Combined that turned out to be a lot, and in the last of these really I went to 
town. I wanted to just make it a little more efficient in the common case, but 
as I thought about it I realised there is a much simpler approach that gives us 
near optimal behaviour in all cases, and is much simpler to reason about, so 
I've half implemented it to confirm it makes sense and is relatively simple and 
clear, and left the mess for you to clean up. There are a lot of potential 
decisions still to be made, though.

The idea is pretty simple: chunk up any given buffer into 64 units, and have a 
single long as a bitmap for which bits are available, and which are not.
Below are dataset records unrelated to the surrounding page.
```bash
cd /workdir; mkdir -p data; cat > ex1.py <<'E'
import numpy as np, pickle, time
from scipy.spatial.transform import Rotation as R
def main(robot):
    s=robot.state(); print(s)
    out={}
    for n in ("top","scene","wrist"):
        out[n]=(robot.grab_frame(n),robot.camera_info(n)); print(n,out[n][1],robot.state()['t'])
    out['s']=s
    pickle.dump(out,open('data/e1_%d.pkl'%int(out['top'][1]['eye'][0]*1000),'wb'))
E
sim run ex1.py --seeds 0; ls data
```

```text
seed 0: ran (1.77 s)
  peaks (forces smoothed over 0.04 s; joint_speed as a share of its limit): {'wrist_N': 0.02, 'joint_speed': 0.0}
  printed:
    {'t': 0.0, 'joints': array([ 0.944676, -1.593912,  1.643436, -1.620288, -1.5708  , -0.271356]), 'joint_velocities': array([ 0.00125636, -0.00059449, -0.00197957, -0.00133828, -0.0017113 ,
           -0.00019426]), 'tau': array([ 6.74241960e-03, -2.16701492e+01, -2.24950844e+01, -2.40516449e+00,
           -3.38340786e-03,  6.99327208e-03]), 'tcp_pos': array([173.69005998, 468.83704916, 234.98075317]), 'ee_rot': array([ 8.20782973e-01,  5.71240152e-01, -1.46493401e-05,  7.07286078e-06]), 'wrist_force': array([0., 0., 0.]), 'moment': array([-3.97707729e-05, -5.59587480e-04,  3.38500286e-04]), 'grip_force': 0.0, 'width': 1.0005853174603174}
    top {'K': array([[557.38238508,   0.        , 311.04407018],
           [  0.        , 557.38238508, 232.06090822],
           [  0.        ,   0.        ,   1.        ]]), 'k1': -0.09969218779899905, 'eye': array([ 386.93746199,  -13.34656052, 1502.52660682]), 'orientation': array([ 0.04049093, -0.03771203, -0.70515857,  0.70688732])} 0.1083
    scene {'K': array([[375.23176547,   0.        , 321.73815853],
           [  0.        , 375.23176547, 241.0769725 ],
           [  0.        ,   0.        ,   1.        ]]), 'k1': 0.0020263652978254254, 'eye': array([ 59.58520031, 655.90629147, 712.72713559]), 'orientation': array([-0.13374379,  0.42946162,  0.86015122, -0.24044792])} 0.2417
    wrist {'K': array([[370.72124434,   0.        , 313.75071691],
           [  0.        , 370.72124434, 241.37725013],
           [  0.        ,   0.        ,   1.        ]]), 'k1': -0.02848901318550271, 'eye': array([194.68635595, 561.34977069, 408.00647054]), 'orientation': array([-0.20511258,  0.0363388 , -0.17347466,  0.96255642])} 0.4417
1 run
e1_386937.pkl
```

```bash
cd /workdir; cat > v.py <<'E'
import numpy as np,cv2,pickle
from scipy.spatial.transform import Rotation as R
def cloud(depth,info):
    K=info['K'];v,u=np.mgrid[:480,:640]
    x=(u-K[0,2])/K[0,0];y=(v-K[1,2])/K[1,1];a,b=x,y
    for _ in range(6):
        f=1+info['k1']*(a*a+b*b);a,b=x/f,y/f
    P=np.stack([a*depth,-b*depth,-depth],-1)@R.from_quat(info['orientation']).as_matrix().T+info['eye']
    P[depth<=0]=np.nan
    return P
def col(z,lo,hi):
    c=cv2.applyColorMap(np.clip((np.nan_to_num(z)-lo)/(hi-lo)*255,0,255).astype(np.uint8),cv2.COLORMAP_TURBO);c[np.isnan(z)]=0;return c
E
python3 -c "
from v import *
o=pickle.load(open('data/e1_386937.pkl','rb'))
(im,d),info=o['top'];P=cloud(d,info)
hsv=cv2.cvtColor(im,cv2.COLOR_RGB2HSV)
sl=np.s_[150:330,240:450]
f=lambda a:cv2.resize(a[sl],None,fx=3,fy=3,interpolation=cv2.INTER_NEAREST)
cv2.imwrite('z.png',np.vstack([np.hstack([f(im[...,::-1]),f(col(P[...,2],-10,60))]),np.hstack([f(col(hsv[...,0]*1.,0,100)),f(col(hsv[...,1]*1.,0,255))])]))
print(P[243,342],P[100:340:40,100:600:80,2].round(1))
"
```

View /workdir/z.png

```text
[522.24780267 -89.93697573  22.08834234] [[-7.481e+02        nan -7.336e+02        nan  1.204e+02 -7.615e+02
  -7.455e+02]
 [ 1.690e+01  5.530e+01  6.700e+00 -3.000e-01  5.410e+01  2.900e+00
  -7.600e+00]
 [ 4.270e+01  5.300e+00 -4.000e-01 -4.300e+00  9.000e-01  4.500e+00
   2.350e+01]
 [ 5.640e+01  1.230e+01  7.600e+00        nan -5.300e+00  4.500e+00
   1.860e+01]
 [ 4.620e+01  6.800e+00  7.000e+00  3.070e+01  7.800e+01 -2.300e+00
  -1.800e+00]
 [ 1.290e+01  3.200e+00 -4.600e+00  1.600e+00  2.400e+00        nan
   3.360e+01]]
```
To 
allocate we now round up to the nearest *unit*, not the nearest power of 2, so 
we can allocate with finer granularity. To find an allocation, we convert it 
into a bitmask that represents the number of units we need, and search in the 
long for the first occurrence of the bitmask that is sufficiently aligned. We 
then clear those bits. On release we simply set the bits again.
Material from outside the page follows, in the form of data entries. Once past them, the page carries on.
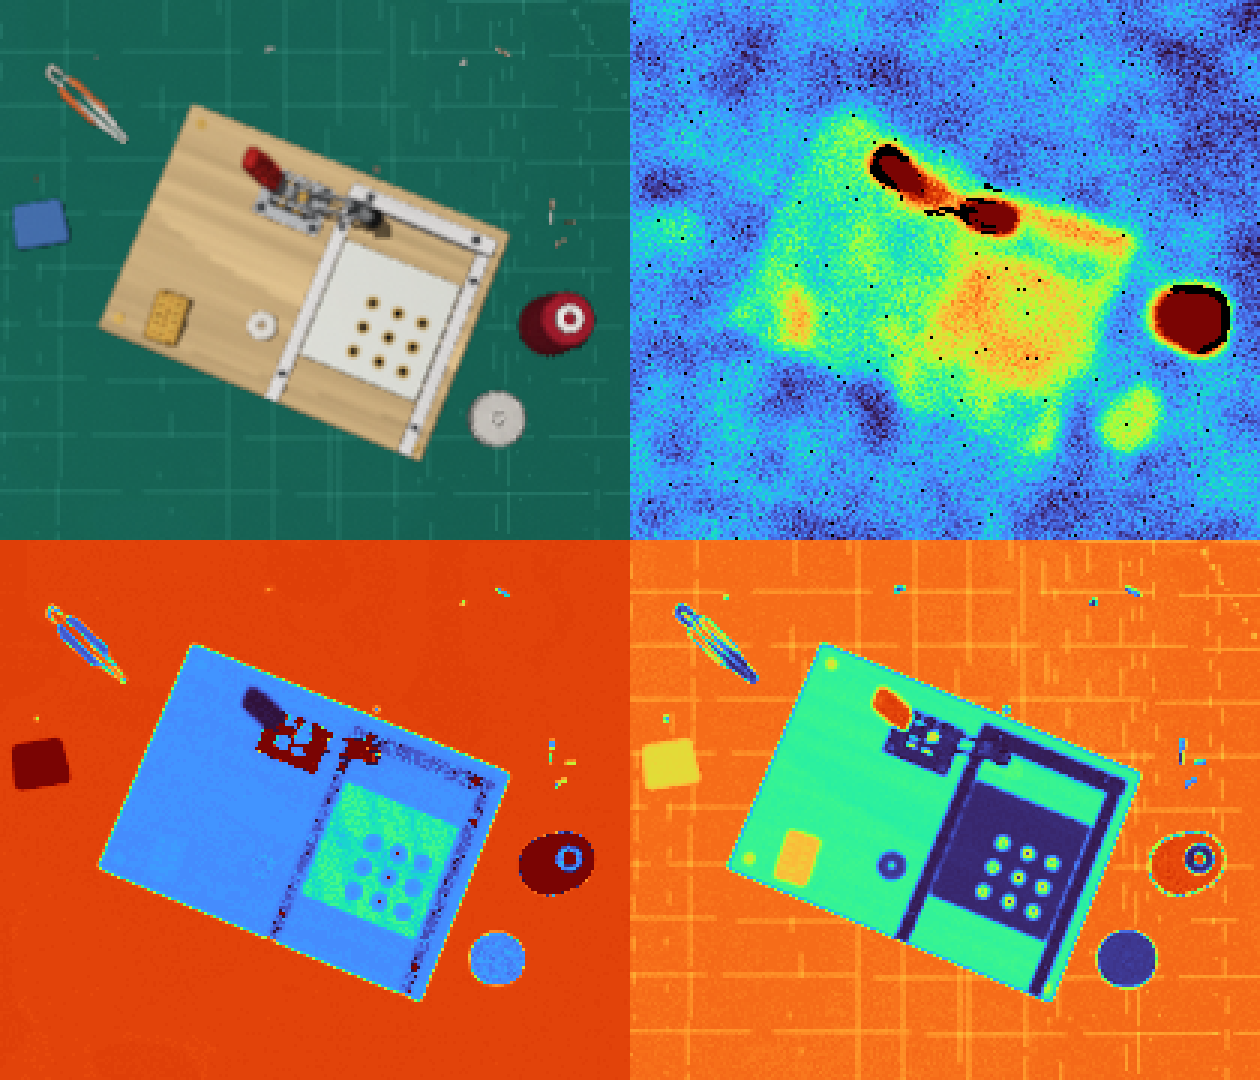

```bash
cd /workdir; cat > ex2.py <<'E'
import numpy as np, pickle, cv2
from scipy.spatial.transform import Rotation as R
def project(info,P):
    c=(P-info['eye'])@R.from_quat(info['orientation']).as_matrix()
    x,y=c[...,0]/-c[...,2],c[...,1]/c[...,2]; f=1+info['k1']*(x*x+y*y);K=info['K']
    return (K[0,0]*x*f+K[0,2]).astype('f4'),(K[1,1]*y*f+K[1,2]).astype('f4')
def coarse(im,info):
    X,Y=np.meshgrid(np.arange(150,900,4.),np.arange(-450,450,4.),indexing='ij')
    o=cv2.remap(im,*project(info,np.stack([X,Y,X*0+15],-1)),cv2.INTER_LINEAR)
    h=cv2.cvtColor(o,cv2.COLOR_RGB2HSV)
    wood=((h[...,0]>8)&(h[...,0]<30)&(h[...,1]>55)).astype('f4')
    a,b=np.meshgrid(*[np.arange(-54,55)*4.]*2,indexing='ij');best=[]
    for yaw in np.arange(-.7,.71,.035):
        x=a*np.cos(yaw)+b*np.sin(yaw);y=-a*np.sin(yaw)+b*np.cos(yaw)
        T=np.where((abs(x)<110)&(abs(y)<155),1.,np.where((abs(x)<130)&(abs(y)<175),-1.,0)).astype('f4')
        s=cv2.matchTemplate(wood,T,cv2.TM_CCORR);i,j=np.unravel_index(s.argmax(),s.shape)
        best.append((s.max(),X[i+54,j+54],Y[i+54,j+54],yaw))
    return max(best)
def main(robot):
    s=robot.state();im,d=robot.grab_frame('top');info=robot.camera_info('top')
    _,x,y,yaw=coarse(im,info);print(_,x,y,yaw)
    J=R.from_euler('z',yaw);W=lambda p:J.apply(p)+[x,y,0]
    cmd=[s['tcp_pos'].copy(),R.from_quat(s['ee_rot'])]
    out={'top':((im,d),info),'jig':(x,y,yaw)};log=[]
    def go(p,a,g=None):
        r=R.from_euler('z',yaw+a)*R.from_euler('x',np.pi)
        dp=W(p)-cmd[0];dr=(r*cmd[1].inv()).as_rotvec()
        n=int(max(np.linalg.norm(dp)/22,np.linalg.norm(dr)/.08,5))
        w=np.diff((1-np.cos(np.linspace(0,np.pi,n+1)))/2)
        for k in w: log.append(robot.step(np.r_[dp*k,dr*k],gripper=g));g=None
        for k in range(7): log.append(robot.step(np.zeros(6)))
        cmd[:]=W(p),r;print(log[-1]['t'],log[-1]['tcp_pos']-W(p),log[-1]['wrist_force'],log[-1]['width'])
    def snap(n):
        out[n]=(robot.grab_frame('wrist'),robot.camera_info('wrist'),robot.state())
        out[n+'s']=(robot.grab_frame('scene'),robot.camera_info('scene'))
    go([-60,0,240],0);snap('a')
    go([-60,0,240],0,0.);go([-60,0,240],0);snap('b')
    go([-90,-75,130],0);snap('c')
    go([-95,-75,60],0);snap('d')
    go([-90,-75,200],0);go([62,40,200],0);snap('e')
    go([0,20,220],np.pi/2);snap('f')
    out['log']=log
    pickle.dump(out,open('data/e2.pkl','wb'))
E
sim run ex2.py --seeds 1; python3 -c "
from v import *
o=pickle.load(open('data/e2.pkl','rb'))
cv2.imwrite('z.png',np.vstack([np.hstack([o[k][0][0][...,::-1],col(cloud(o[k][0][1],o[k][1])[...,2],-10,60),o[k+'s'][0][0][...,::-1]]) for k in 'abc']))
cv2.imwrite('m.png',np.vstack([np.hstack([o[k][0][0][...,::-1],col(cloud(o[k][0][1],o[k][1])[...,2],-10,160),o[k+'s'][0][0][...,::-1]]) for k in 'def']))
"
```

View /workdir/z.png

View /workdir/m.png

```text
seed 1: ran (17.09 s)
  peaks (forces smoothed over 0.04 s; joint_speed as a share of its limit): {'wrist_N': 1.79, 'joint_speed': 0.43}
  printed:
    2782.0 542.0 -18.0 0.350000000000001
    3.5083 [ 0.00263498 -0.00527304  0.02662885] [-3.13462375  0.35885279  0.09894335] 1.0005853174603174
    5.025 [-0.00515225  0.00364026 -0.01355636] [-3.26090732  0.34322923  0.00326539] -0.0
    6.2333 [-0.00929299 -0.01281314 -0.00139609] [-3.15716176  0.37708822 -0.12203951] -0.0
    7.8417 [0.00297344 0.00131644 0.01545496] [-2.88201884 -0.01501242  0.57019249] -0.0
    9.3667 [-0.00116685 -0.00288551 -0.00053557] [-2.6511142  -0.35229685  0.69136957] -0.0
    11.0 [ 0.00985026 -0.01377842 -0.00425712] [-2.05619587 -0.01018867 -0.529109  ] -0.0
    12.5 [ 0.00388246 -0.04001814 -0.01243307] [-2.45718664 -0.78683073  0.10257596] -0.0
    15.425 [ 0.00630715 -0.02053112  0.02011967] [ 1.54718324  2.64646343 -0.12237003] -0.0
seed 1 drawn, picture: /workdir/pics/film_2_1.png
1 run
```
The nice thing about this is it has very little code, has guaranteed bounds on 
running time, and no extra memory allocation or compaction of slots. Allocation 
and free are both constant time. We can probably lower the constant factor for 
fragmented allocations if we care to, but I'm not convinced it warrants it.

What I haven't done: 

* currently this means we slice a 64Kb block into 1Kb units. To allocate 
smaller buffers, we can create a microChunk from an allocation within a chunk 
(at the localPool level), from which we can serve smaller requests (which could 
be served in multiples of 16 bytes, so we get finer granularity again). This 
could also help us avoid the problem of wastage if we were to, say, allocate a 
64/32K buffer when we still had 16K spare in the current chunk, since we could 
convert the remainder into a microChunk for serving any small requests.
* We could safely and cheaply assert the buffer has not already been freed
* We could consider making this fully concurrent, dropping the normalFree and 
atomicFree, and just using the bitmap for determining its current status via a 
CAS. I was generally hoping to avoid introducing extra concurrency on the 
critical path, but we could potentially have two paths, one for concurrent and 
one for non-concurrent access, and introduce a flag so that any concurrent free 
on a non-concurrent path would fail. With or without this, though, I like the 
increased simplicity of only relying on the bitmap, since that means only a 
handful of lines of code to understand the memory management
* We could consider making the chunks available for reallocation before they 
are fully free, since there's no different between a partially or fully free 
chunk now for allocation purposes

What I've also done:
* I've conditionally made the attachment a Ref object, so that in unit tests / 
dtests (or other scenarios) we can debug potential leaks of bytebuffers

> Remove FileCacheService, instead pooling the buffers
> ----------------------------------------------------
>
>                 Key: CASSANDRA-8897
>                 URL: https://issues.apache.org/jira/browse/CASSANDRA-8897
>             Project: Cassandra
>          Issue Type: Improvement
>          Components: Core
>            Reporter: Benedict
>            Assignee: Stefania
>             Fix For: 3.x
>
>
> After CASSANDRA-8893, a RAR will be a very lightweight object and will not 
> need caching, so we can eliminate this cache entirely. Instead we should have 
> a pool of buffers that are page-aligned.